Para la selección de las ocho historias del libro, Navas-Alaracón trabajó durante cuatro años mientras la Alcaldía de Bogotá intervenía la zona en 1999. Su selección fue acertada: en cada una de ellas logra resumir el drama, el humor y la tragedia de “gente como uno” que hizo de El Cartucho su mundo. Escogió historias como la de Martín, quien después de trabajar algunos años en el sector bancario de Bogotá terminó como administrador de uno de los jíbaros más temidos de la zona. O la de Elena Helena Parejo, quien después de trabajar en casinos de Cali y de Cartagena terminó, junto a sus hijas, administrando una de las residencias de El Cartucho.

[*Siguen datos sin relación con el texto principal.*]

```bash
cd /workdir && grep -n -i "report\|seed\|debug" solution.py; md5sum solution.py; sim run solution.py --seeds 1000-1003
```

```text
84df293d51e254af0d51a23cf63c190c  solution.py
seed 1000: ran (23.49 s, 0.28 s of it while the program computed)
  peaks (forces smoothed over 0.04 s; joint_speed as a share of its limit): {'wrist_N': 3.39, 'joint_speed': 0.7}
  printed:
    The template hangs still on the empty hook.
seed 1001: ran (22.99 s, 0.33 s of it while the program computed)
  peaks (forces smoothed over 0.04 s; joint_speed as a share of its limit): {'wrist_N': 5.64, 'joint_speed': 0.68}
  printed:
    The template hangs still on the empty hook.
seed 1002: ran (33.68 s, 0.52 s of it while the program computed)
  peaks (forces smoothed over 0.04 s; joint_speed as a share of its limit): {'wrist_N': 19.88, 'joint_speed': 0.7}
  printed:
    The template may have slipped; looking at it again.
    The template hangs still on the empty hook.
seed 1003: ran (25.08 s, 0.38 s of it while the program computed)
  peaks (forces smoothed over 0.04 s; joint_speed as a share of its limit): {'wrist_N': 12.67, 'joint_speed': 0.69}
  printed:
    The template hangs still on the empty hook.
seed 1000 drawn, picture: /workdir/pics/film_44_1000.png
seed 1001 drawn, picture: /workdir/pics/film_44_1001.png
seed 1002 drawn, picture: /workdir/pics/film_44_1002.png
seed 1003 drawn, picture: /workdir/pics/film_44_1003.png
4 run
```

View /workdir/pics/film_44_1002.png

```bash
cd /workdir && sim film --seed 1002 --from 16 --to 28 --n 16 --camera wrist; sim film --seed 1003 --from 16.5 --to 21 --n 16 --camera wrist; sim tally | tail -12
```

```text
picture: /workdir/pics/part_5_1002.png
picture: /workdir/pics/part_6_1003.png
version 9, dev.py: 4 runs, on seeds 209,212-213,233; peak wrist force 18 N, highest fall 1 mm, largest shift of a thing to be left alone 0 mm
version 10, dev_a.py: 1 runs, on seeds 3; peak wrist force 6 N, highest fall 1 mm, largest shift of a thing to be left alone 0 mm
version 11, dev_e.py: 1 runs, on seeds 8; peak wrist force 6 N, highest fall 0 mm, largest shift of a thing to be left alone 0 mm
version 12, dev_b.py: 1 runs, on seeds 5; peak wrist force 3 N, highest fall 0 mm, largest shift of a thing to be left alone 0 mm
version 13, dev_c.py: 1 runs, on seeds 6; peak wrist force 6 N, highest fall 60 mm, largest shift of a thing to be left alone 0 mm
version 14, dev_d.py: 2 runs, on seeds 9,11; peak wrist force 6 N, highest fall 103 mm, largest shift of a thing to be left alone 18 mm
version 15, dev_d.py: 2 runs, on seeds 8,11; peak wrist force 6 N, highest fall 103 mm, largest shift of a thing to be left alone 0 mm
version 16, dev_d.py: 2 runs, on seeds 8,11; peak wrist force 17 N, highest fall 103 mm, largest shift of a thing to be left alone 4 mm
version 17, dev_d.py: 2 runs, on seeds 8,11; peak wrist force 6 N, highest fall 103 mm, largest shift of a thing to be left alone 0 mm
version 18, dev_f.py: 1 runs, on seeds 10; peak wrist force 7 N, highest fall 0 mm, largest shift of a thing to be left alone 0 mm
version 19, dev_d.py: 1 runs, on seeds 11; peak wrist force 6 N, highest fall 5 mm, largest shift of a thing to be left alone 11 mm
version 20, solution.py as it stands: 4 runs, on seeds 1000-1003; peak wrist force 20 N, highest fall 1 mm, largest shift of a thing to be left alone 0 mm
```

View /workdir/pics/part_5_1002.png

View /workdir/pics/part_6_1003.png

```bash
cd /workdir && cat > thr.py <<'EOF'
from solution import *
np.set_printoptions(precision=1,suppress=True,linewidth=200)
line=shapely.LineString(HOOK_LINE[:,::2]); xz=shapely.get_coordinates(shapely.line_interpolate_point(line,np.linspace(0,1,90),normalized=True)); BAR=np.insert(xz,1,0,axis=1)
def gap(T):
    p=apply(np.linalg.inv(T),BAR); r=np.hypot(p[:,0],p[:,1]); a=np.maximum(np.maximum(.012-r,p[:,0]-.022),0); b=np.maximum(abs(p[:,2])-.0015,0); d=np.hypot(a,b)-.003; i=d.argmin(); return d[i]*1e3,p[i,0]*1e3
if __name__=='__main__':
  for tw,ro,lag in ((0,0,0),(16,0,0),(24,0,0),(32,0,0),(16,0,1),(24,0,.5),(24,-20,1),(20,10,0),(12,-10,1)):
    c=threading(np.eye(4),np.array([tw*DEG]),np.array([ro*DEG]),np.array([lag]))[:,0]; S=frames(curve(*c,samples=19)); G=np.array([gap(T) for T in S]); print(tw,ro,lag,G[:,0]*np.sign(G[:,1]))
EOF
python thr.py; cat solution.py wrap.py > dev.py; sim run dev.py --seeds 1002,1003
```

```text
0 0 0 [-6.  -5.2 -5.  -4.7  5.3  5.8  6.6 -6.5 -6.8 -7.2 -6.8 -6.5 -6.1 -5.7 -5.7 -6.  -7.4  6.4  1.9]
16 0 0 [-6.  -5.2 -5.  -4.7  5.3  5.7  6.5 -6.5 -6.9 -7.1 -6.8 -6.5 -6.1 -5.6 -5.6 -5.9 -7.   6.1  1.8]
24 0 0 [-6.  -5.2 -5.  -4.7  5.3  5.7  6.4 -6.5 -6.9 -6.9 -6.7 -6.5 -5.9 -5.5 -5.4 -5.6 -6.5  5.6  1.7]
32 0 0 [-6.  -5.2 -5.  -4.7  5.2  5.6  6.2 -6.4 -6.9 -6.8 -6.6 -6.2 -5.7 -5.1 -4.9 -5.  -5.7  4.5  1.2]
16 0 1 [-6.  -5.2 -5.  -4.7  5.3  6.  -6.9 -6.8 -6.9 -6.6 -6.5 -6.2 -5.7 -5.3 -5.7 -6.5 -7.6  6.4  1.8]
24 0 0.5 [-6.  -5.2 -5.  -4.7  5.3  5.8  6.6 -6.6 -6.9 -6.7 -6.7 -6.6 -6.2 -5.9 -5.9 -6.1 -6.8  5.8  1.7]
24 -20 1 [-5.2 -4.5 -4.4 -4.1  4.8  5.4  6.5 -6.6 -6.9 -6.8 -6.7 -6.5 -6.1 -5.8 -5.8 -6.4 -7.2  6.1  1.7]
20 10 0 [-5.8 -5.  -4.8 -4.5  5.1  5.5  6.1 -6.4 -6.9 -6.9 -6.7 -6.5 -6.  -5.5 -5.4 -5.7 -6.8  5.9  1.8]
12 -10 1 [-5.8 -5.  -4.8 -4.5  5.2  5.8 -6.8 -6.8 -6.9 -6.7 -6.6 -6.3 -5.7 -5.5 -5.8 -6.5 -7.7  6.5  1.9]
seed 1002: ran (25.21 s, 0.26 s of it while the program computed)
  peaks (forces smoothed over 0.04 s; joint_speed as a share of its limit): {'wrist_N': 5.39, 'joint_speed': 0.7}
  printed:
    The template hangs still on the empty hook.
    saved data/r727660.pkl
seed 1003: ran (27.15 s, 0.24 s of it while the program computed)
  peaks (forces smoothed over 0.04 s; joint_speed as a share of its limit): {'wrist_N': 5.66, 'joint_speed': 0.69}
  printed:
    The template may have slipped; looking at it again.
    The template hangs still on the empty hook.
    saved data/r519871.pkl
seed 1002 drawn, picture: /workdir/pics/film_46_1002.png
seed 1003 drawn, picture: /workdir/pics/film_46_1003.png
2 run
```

Y, sin duda, una de las crónicas más entretenidas y reveladoras del libro es la que le da su nombre: El banquete de las moscas. Es la historia de uno de los líderes del lugar y está llena de recomendaciones y advertencias como: “La experiencia enseña que a un ñero no se le puede despertar”. Llena de imágenes nítidas, “abren sombrillas y parasoles de antiguos colores vivos mientras las moscas esperan a que los chicharrones de pollo salgan de los pailones hirviendo”... que no le dan otra opción al lector que recordar las imágenes de los noticieros cuando hacían algún operativo en El Cartucho, o cuando alguien cercano contaba que allí lo habían asaltado o que por culpa del basuco un familiar había quedado atrapado entre sus calles.

Hace bien Maria Paula Navas-Alarcón en traernos estas historias ahora que El Cartucho se ha convertido en un Parque futurista. ¿Dónde estarán los protagonistas del libro? ¿Muertos? ¿Recuperados?
Para ellos también va una dosis de agradecimiento por ayudar a la recuperación de la memoria. Se sabe: la memoria siempre es un gran banquete. Y en este libro eso queda, de sobra, demostrado.